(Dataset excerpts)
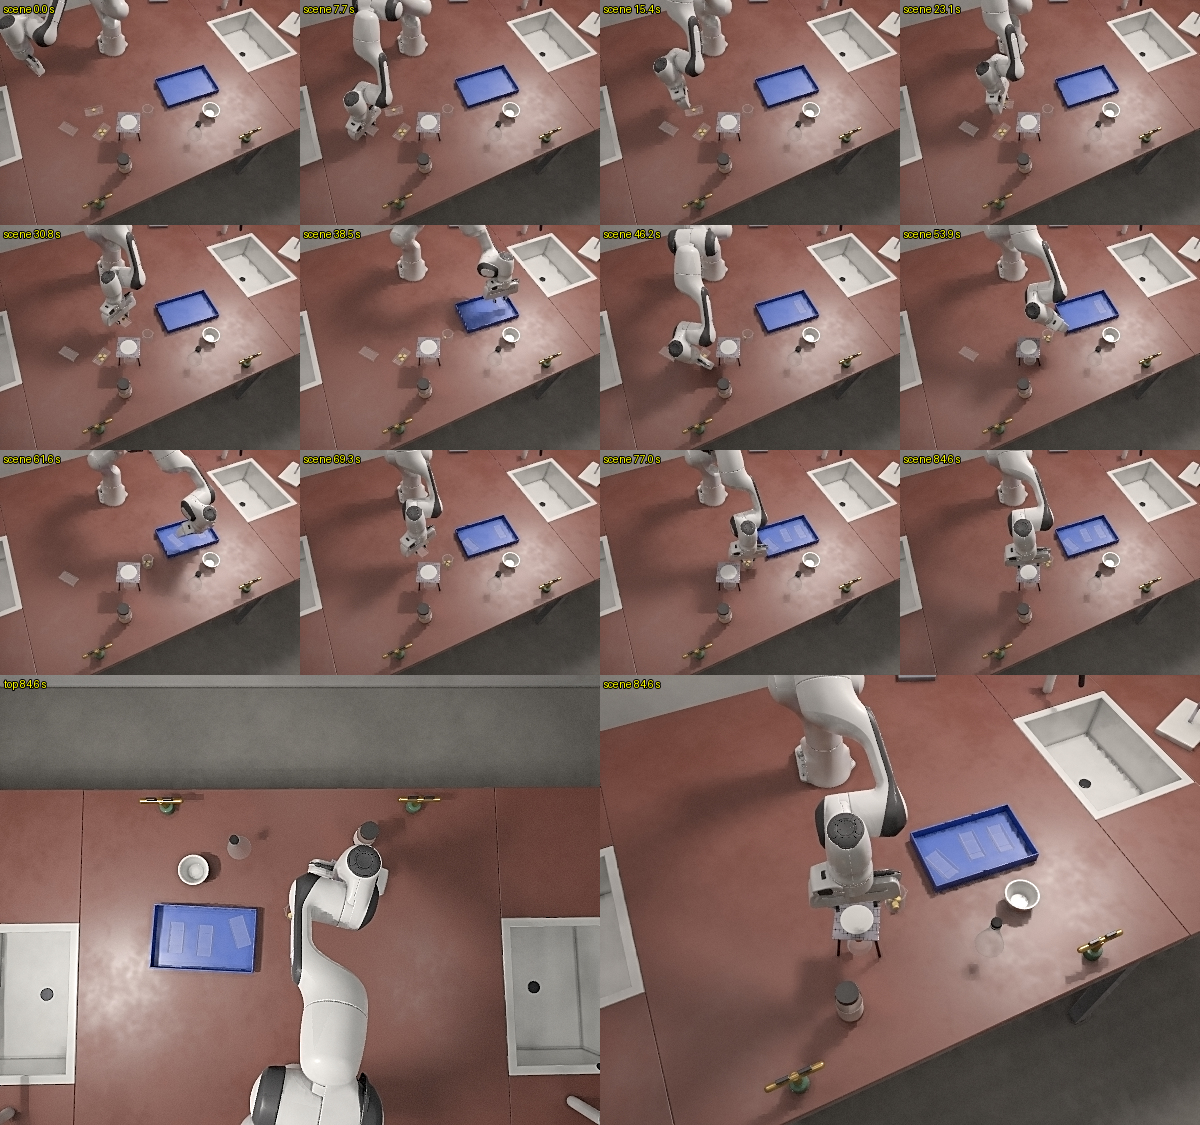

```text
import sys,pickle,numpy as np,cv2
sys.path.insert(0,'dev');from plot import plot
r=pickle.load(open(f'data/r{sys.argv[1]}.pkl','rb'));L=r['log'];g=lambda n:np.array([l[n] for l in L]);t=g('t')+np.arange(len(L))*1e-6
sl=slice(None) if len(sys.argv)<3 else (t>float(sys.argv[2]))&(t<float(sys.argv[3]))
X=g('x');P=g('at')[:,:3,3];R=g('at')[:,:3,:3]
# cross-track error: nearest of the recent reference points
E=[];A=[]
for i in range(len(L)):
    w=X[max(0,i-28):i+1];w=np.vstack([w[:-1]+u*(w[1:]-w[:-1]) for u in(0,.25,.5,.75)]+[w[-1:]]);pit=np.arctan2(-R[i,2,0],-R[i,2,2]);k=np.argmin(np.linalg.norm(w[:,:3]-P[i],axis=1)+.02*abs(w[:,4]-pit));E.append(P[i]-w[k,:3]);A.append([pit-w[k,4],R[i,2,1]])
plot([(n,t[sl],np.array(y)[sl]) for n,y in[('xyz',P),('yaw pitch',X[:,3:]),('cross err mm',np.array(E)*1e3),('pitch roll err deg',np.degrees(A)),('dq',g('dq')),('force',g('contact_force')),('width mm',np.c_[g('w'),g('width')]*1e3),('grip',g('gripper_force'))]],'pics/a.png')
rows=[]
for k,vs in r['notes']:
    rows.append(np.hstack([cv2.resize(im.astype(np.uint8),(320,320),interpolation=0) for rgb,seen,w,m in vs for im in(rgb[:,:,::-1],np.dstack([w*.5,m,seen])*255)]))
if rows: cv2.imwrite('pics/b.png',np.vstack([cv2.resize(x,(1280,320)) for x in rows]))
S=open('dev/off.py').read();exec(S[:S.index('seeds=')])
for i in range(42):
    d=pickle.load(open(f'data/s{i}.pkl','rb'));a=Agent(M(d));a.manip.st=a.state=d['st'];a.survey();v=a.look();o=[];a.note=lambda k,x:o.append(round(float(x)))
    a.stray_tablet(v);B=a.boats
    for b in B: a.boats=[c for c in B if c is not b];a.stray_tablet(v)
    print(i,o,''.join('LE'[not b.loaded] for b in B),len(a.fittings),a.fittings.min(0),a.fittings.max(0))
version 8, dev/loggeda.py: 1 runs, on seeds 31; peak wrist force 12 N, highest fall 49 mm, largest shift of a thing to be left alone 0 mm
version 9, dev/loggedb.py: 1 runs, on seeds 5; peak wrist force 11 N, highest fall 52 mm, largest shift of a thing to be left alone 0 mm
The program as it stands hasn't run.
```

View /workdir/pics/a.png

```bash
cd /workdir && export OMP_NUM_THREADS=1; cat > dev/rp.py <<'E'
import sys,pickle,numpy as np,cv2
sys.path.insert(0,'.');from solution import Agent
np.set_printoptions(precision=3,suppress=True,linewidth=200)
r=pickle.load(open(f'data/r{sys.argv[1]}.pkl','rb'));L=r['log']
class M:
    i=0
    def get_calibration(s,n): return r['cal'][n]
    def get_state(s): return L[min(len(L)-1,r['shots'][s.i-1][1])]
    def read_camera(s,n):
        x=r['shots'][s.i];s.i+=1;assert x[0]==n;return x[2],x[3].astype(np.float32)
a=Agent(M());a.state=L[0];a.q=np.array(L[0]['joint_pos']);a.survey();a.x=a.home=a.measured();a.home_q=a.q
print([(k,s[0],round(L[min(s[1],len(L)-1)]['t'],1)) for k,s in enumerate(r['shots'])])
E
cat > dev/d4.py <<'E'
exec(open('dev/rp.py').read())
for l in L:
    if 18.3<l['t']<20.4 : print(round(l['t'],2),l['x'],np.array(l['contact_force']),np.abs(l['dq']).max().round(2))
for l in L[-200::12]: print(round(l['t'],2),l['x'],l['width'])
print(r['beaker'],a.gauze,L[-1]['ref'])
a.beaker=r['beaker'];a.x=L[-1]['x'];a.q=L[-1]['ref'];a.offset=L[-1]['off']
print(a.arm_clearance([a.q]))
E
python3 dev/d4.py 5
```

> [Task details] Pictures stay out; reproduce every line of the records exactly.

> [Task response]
```text
import sys,pickle,numpy as np,cv2
sys.path.insert(0,'dev');from plot import plot
r=pickle.load(open(f'data/r{sys.argv[1]}.pkl','rb'));L=r['log'];g=lambda n:np.array([l[n] for l in L]);t=g('t')+np.arange(len(L))*1e-6
sl=slice(None) if len(sys.argv)<3 else (t>float(sys.argv[2]))&(t<float(sys.argv[3]))
X=g('x');P=g('at')[:,:3,3];R=g('at')[:,:3,:3]
# cross-track error: nearest of the recent reference points
E=[];A=[]
for i in range(len(L)):
    w=X[max(0,i-28):i+1];w=np.vstack([w[:-1]+u*(w[1:]-w[:-1]) for u in(0,.25,.5,.75)]+[w[-1:]]);pit=np.arctan2(-R[i,2,0],-R[i,2,2]);k=np.argmin(np.linalg.norm(w[:,:3]-P[i],axis=1)+.02*abs(w[:,4]-pit));E.append(P[i]-w[k,:3]);A.append([pit-w[k,4],R[i,2,1]])
plot([(n,t[sl],np.array(y)[sl]) for n,y in[('xyz',P),('yaw pitch',X[:,3:]),('cross err mm',np.array(E)*1e3),('pitch roll err deg',np.degrees(A)),('dq',g('dq')),('force',g('contact_force')),('width mm',np.c_[g('w'),g('width')]*1e3),('grip',g('gripper_force'))]],'pics/a.png')
rows=[]
for k,vs in r['notes']:
    rows.append(np.hstack([cv2.resize(im.astype(np.uint8),(320,320),interpolation=0) for rgb,seen,w,m in vs for im in(rgb[:,:,::-1],np.dstack([w*.5,m,seen])*255)]))
if rows: cv2.imwrite('pics/b.png',np.vstack([cv2.resize(x,(1280,320)) for x in rows]))
S=open('dev/off.py').read();exec(S[:S.index('seeds=')])
for i in range(42):
    d=pickle.load(open(f'data/s{i}.pkl','rb'));a=Agent(M(d));a.manip.st=a.state=d['st'];a.survey();v=a.look();o=[];a.note=lambda k,x:o.append(round(float(x)))
    a.stray_tablet(v);B=a.boats
    for b in B: a.boats=[c for c in B if c is not b];a.stray_tablet(v)
    print(i,o,''.join('LE'[not b.loaded] for b in B),len(a.fittings),a.fittings.min(0),a.fittings.max(0))
version 8, dev/loggeda.py: 1 runs, on seeds 31; peak wrist force 12 N, highest fall 49 mm, largest shift of a thing to be left alone 0 mm
version 9, dev/loggedb.py: 1 runs, on seeds 5; peak wrist force 11 N, highest fall 52 mm, largest shift of a thing to be left alone 0 mm
The program as it stands hasn't run.
```

View /workdir/pics/a.png

```bash
cd /workdir && export OMP_NUM_THREADS=1; cat > dev/rp.py <<'E'
import sys,pickle,numpy as np,cv2
sys.path.insert(0,'.');from solution import Agent
np.set_printoptions(precision=3,suppress=True,linewidth=200)
r=pickle.load(open(f'data/r{sys.argv[1]}.pkl','rb'));L=r['log']
class M:
    i=0
    def get_calibration(s,n): return r['cal'][n]
    def get_state(s): return L[min(len(L)-1,r['shots'][s.i-1][1])]
    def read_camera(s,n):
        x=r['shots'][s.i];s.i+=1;assert x[0]==n;return x[2],x[3].astype(np.float32)
a=Agent(M());a.state=L[0];a.q=np.array(L[0]['joint_pos']);a.survey();a.x=a.home=a.measured();a.home_q=a.q
print([(k,s[0],round(L[min(s[1],len(L)-1)]['t'],1)) for k,s in enumerate(r['shots'])])
E
cat > dev/d4.py <<'E'
exec(open('dev/rp.py').read())
for l in L:
    if 18.3<l['t']<20.4 : print(round(l['t'],2),l['x'],np.array(l['contact_force']),np.abs(l['dq']).max().round(2))
for l in L[-200::12]: print(round(l['t'],2),l['x'],l['width'])
print(r['beaker'],a.gauze,L[-1]['ref'])
a.beaker=r['beaker'];a.x=L[-1]['x'];a.q=L[-1]['ref'];a.offset=L[-1]['off']
print(a.arm_clearance([a.q]))
E
python3 dev/d4.py 5
```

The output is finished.